W USA istnieje bogate orzecznictwo regulujące stosunek agencyjny (stosunek agencyjny w USA to kwestia całkowicie odmienna od umowy agencyjnej i pozycji agenta w Polsce; amerykańskie „agency” bliższe jest stosunkowi pełnomocnictwa, prokury – przyp. red.). Ogólnie rzecz biorąc, jeżeli dana osoba podaje się za officera spółki i zawiera w jej imieniu umowę ze stroną trzecią, to ta strona trzecia jest uprawniona do uznania takiego reprezentanta za agenta spółki, a co za tym idzie, uznać umowę za skutecznie zawartą, bez względu na świadomość w tym zakresie tak reprezentowanej spółki. Oczywiście nie jest to najlepszy sposób na prowadzenie biznesu, bo jak wspomniałam wcześniej istnieją inne sposoby na potwierdzenie osoby CEO lub innego officera. 

Z jakimi odmiennościami w stosunku do kultury prawnej Europy spotka się polski przedsiębiorca zaczynając biznes w USA?

To jest bardzo obszerne pytanie. W zasadzie jest wiele podobieństw. Niemniej jednak największe różnice można zaobserwować w prawie pracy i prawie ochrony danych osobowych. W Europie przepisy kodeksowe jak i umowne zapewniają dużo większą ochronę pracownika. Ponadto istotne różnice występują w systemach podatkowych.

W ostatnich latach największe trudności dla przedsiębiorców amerykańskich powodowały europejskie regulacje dotyczące ochrony danych osobowych. W najbliższych dniach zacznie obowiązywać w Europie RODO, które także jest dużo bardziej restrykcyjne niż regulacje amerykańskie.
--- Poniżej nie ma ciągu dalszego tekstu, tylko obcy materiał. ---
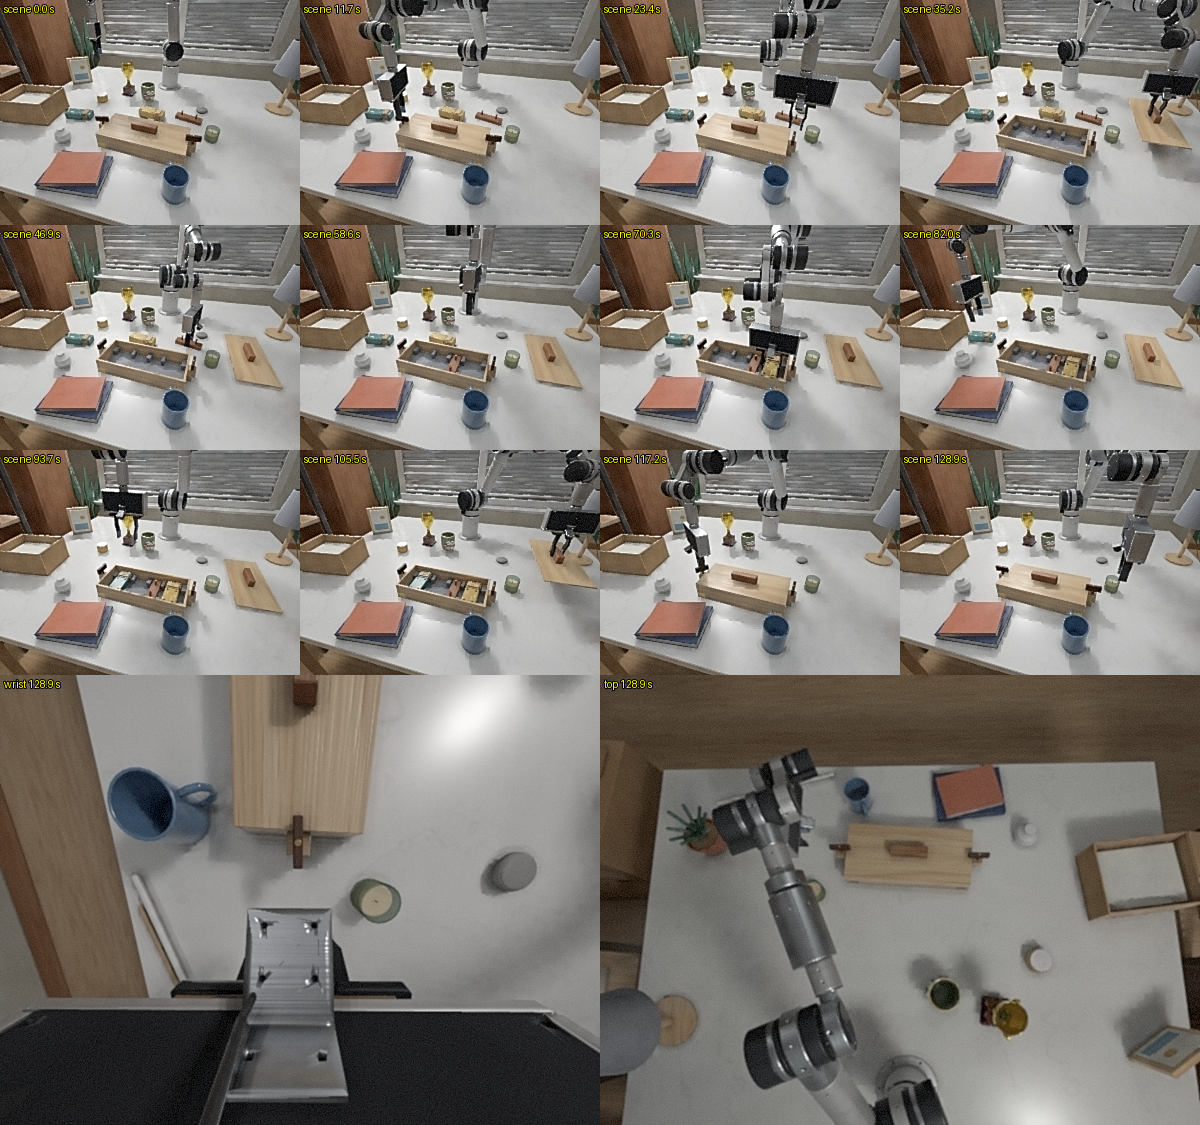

Mam jednak nadzieję, że w niedalekiej przyszłości zostanie wydane szereg regulacji federalnych, które w istotny sposób zbliżą USA i Europę w dziedzinie ochrony danych osobowych.  

Jane, na sam koniec powiedz proszę, jaką najważniejszą radę chciałabyś przekazać Founderom, którzy zamierzają założyć spółkę w USA i rozpocząć ekspansję na tym rynku?   

Zdecydowanie zatrudnić odpowiedniego doradcę. Jak to zwykle bywa, diabeł tkwi w szczegółach i najlepiej jest współpracować z doradcami mającymi doświadczenie w prawie korporacyjnym i dodatkowo w transakcjach transgranicznych. Dodatkowo dobry doradca powinien umieć zidentyfikować ryzyka podatkowe związane z posiadaniem organizacji w różnych jurysdykcjach oraz związane z zaangażowaniem osób z różnych stron świata. 

Dzięki Jane, są to niezwykle cenne informacje i mamy już apetyt na kolejne.